¡El Parque!
Dios debe existir solo para que escuche el corazón del comerciante que teje su esperanza mientras arma su puesto de tres por tres metros en el tianguis del Parque Rojo. Dios debe saber que, entre todas sus tareas, tiene que tomarse el tiempo de conmover el corazón de una paseante que, luego de dudar por instantes que parecen eternos, por fin saca un billete de doscientos pesos para comprar una camisa de Taylor Swift en la que aparece con aureola de santa católica y un sagrado corazón en el pecho. El vendedor entrega la prenda, se persigna con el billete, y mira al cielo. Asumo que Dios no juzga mal que este comerciante se sostenga con la venta de camisas sacrílegas; más bien imagino que devuelve el saludo desde su trono celestial y continúa con sus innumerables ocupaciones con buen humor.
Es sábado de mercado. Daniela, una vendedora de ropa, me dice que este tianguis es “como el cultural, pero fresón”. En cualquier caso, el conjunto de los tianguis alternativos conforma el inconsciente colectivo de la ciudad, en tanto que son espacios a donde va a parar lo que ella niega, de modo que lo marginal y lo auténtico se encuentran. En estos sitios se pueden ver cosas únicas, arcaicas, robadas, piratas, rotas, clandestinas o huérfanas; cada pasillo es un inventario de contradicciones y un mosaico de lo absurdo. En el Parque Rojo, en un mismo corredor, es posible comprar productos tan distintos como el Llano en Llamas de Rulfo, el vaso de una licuadora descontinuada, un rollito primavera con aderezo cannábico, una chamarra militar o un “tratamiento de blanqueamiento facial” (hecho con ingredientes químicos secretos y unas gotitas de colonialismo). Si el surrealismo es “la belleza del encuentro fortuito de una máquina de coser y un paraguas en una mesa de disección", entonces un tianguis alternativo es el surrealismo realmente existente.

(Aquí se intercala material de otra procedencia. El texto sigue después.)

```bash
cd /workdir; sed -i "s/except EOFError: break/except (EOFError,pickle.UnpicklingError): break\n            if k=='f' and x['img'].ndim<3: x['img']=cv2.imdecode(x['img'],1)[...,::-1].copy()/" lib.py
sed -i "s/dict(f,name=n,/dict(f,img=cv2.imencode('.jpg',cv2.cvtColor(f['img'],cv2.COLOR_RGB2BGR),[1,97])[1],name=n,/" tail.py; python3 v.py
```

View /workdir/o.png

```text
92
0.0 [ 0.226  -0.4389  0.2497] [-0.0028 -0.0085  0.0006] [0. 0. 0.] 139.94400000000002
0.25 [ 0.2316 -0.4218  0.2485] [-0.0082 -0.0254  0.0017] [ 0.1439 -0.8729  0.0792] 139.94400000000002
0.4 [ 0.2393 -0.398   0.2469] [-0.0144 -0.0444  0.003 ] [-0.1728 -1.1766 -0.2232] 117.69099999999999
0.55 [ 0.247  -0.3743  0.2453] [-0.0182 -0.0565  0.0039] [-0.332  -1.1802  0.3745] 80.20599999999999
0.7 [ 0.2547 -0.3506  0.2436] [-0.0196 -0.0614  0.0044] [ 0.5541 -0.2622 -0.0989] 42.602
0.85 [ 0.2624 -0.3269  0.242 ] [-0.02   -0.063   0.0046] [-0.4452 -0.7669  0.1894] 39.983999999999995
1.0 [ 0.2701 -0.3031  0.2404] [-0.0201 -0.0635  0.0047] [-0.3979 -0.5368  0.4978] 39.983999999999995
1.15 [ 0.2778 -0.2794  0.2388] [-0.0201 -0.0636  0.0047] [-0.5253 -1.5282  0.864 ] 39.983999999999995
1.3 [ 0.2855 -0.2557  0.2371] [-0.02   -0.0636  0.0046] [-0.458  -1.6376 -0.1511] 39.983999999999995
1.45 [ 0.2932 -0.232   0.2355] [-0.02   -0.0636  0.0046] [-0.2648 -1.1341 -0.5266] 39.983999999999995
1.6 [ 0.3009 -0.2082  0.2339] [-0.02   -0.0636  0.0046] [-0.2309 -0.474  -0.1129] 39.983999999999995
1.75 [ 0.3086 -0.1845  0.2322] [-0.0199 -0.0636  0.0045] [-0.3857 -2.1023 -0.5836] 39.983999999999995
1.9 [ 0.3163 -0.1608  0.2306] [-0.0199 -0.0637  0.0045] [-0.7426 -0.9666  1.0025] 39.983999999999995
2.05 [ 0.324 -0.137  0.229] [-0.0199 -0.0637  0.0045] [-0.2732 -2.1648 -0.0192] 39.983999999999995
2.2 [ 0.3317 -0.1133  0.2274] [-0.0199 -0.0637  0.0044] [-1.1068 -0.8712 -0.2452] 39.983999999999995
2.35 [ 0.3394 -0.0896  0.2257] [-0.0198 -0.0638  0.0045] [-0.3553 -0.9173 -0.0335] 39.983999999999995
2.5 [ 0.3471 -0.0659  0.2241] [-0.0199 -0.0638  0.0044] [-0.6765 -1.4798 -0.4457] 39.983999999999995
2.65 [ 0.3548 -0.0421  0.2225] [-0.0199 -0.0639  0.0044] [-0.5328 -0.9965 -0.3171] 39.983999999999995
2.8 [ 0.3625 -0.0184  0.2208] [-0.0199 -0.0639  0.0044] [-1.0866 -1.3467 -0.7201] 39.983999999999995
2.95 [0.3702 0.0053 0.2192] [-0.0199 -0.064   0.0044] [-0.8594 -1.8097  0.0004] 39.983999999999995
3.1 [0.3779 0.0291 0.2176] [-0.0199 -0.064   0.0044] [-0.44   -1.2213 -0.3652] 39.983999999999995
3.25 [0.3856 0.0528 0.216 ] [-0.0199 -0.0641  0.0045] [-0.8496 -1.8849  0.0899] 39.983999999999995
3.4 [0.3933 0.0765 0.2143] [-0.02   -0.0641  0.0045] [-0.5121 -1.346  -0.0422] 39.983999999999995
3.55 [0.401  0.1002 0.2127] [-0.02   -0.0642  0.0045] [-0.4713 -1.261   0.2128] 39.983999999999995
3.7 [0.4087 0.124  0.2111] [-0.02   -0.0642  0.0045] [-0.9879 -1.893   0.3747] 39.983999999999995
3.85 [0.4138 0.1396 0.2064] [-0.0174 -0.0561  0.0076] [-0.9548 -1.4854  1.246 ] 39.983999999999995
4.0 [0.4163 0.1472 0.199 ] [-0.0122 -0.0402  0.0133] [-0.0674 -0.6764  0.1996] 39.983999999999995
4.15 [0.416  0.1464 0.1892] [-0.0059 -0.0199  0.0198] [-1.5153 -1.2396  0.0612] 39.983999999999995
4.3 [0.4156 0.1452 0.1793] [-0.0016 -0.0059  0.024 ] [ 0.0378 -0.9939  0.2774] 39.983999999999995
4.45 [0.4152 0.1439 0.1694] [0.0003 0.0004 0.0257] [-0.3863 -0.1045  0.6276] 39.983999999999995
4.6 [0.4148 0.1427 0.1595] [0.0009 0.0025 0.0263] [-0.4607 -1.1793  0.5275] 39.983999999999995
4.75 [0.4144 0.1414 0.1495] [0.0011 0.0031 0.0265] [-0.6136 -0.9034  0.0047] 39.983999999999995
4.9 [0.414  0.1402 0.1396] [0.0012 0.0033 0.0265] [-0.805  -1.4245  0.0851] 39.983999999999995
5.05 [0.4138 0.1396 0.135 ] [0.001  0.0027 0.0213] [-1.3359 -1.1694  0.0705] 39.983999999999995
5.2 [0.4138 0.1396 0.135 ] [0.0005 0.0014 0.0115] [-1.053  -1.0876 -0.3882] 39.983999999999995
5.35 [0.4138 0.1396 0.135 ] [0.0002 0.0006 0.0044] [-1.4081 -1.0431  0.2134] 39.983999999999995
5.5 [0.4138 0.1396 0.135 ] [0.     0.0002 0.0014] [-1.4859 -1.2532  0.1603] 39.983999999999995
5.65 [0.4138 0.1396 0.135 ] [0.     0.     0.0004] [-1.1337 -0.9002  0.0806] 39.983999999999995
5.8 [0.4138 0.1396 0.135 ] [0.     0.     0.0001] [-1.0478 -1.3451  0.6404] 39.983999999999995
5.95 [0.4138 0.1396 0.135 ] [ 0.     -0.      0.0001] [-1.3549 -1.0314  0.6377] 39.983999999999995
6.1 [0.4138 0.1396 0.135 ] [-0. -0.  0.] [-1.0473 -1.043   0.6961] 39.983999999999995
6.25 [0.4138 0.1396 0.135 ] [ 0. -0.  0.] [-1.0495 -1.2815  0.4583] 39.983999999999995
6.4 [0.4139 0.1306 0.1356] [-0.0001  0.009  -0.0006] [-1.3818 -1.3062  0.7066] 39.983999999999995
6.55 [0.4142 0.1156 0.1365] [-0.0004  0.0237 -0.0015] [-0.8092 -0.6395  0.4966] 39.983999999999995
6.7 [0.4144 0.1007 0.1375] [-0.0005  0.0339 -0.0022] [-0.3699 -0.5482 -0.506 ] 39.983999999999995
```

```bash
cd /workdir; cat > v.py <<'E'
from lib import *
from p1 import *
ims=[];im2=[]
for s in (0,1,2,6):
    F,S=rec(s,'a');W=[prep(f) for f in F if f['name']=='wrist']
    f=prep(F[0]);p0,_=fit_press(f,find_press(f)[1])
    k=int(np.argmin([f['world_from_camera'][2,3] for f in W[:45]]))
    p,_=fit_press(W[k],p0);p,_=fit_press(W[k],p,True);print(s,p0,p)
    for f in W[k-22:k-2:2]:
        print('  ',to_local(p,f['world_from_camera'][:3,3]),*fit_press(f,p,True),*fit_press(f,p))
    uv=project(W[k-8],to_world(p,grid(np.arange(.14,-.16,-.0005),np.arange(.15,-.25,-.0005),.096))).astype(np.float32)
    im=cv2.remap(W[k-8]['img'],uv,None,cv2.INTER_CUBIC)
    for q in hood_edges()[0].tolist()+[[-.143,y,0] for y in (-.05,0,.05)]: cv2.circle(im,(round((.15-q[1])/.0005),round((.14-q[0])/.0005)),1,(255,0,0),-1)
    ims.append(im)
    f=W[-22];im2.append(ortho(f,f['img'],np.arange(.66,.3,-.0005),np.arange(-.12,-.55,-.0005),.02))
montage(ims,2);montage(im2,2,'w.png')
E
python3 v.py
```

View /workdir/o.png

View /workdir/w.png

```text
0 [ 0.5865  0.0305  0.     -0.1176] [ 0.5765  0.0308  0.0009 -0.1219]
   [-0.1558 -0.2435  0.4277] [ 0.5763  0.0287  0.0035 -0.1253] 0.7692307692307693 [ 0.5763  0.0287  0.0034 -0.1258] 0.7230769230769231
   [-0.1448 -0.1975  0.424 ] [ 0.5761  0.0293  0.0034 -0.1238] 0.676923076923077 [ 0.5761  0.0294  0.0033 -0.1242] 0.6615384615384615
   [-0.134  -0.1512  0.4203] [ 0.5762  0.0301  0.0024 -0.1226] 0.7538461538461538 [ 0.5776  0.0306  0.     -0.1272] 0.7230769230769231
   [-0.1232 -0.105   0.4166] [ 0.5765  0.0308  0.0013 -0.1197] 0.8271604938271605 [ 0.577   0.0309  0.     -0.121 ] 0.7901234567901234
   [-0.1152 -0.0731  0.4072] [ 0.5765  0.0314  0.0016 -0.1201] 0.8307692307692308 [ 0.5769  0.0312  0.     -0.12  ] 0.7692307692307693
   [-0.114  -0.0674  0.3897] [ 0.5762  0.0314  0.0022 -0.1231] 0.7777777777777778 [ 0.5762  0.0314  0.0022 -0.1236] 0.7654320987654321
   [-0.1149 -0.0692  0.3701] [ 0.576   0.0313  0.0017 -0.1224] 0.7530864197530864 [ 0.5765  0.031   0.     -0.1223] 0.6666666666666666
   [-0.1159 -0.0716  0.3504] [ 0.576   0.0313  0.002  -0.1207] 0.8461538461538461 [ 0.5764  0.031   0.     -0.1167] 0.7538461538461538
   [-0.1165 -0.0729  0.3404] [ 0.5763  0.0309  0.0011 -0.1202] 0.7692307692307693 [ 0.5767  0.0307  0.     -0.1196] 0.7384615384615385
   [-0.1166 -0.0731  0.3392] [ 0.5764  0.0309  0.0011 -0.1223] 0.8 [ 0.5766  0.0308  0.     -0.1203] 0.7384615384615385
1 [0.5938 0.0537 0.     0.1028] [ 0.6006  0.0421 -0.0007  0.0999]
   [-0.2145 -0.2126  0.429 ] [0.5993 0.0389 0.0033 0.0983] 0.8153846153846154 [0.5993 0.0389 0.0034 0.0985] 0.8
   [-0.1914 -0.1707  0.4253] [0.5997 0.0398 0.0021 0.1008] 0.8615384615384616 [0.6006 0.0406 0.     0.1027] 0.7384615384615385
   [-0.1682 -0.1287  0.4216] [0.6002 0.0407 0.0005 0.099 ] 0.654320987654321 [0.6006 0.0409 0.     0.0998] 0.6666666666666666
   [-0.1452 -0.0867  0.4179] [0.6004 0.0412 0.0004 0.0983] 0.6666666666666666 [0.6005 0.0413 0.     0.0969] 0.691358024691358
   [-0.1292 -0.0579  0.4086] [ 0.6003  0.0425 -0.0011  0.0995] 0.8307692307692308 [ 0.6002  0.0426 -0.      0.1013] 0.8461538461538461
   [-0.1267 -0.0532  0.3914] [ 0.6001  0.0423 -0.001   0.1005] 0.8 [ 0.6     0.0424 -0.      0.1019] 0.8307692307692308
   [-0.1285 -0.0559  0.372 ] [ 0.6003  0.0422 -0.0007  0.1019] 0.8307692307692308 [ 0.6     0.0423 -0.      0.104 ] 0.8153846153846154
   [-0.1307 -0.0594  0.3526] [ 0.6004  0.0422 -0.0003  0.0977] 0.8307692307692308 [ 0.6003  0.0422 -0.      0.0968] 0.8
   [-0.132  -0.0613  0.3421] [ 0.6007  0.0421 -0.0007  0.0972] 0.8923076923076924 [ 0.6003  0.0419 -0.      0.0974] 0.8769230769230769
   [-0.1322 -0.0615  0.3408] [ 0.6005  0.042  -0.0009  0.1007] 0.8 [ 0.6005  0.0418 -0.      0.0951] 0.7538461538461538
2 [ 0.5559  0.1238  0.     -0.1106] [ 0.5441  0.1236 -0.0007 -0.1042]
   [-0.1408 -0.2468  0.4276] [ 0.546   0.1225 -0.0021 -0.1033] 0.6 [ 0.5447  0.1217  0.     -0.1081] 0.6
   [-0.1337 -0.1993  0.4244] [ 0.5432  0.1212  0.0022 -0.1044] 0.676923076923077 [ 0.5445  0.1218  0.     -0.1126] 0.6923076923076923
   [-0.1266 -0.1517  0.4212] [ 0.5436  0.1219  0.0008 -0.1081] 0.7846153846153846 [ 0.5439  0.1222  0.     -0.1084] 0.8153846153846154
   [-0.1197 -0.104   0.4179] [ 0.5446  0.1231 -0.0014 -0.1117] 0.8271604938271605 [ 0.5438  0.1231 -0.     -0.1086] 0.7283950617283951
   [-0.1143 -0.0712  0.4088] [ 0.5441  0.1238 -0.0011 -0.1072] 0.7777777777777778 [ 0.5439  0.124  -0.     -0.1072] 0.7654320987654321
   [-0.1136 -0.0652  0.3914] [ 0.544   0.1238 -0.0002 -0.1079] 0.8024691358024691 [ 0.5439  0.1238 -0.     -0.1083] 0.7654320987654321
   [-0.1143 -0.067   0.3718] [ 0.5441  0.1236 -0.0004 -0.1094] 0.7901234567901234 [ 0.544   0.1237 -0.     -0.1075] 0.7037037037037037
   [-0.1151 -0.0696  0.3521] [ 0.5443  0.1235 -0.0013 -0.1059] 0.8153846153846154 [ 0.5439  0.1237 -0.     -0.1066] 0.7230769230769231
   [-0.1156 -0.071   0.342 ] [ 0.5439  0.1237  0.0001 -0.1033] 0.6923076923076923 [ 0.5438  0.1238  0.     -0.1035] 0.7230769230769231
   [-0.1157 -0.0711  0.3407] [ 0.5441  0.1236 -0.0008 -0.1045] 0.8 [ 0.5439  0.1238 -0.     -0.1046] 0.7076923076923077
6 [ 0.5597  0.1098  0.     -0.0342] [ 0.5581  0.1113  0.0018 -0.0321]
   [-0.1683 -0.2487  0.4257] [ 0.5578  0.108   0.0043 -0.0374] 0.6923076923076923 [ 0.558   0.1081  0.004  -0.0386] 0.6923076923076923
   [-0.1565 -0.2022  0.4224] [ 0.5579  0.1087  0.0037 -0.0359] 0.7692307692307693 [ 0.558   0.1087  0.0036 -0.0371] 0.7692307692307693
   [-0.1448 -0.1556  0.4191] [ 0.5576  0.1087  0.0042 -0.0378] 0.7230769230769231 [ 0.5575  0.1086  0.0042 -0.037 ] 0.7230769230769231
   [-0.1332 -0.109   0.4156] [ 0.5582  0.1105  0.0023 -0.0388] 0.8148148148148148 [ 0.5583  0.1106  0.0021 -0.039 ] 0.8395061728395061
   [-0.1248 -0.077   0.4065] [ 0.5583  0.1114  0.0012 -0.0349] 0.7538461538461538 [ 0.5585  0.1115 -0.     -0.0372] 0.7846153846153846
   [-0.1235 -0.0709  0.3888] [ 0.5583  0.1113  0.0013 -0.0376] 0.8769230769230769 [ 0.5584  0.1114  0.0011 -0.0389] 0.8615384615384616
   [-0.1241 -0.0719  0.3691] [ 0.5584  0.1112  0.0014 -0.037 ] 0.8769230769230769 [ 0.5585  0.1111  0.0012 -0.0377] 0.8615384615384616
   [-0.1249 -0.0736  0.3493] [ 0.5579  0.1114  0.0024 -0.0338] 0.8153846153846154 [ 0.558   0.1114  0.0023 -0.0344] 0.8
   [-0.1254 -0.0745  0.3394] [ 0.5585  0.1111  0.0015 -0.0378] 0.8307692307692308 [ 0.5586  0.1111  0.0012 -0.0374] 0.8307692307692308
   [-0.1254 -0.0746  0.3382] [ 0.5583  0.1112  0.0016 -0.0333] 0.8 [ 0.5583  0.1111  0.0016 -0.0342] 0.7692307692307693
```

En el Parque Rojo también hay tribus diversas y repúblicas independientes, como “la mercadita”, una tierra prometida libre de hombres que se delimita con una rafia con volantines blancos y rosas. Me siento tentado a traspasar la barrera para intentar hablar con las compañeras y conocer sus ideas, pero me detengo en seco: a lo largo de mi carrera he pasado numerosos peligros como periodista, y eso me ha enseñado a respetar los razonables límites de lo prohibido. Mi trabajo no siempre es cómodo, y en ocasiones tengo que estar en el lugar equivocado, para preguntar lo que no debo, y luego publicar lo que alguien no quiere que se revele, pero todas las alarmas de mi cuerpo me indican que, en esta ocasión, es mejor no transgredir las fronteras de feministlán. Por ahora solo puedo decir que, de lejos, aunque no hay hombres, se parece mucho al resto del tianguis, con compraventas comunes, música saliendo de las bocinas y un espeso e hipnótico olor a marihuana. Ssshh.
¡El Paseo Alcalde!
Salgo de La Casa de los Perros, ubicada sobre Paseo Alcalde (hablaré de esta enigmática casona en una entrega posterior). Recorro esta zona peatonal para contemplar a los paseantes. Me gusta ver las parvadas de niños que juegan en la escultura “Árbol Adentro” de José Fors y los que corretean entre los chorritos de agua que brotan del pavimento. Disfruto también de la mirada satisfecha de sus padres, que los observan retozar y aguardan bajo una sombrita a que se sacien de esa felicidad gratuita que es ser niño.
Me llama la atención que en Guadalajara se pueden ver familias en las que padre, madre e hijos caminan tomados de la mano. Es un tipo de ternura que resiste ante el avasallamiento de la modernidad y los peligros de la época. “Aquí la gente es buena”, me dice Susana, una madre de familia que me hizo la plática mientras que ve a sus hijos brincar y derramar sus risas inocentes. Platicamos un rato del clima, como debe ser. Cuando comienza a caer el sol, la mujer llama a sus hijos. “Ya nos vamos, que se va a hacer de noche y vamos a Tlajomulco; se ha puesto muy feo. Ya ve todo lo que se escucha en las noticias”, me dice para despedirse. Veo alejarse a Susana con sus niños. Aquí la gente es buena, me repito, pero también está el ‘otro gobierno’ más poderoso del país. En esta ciudad conviven esas dos realidades. La luz de este atardecer tiene una embriagada violencia púrpura.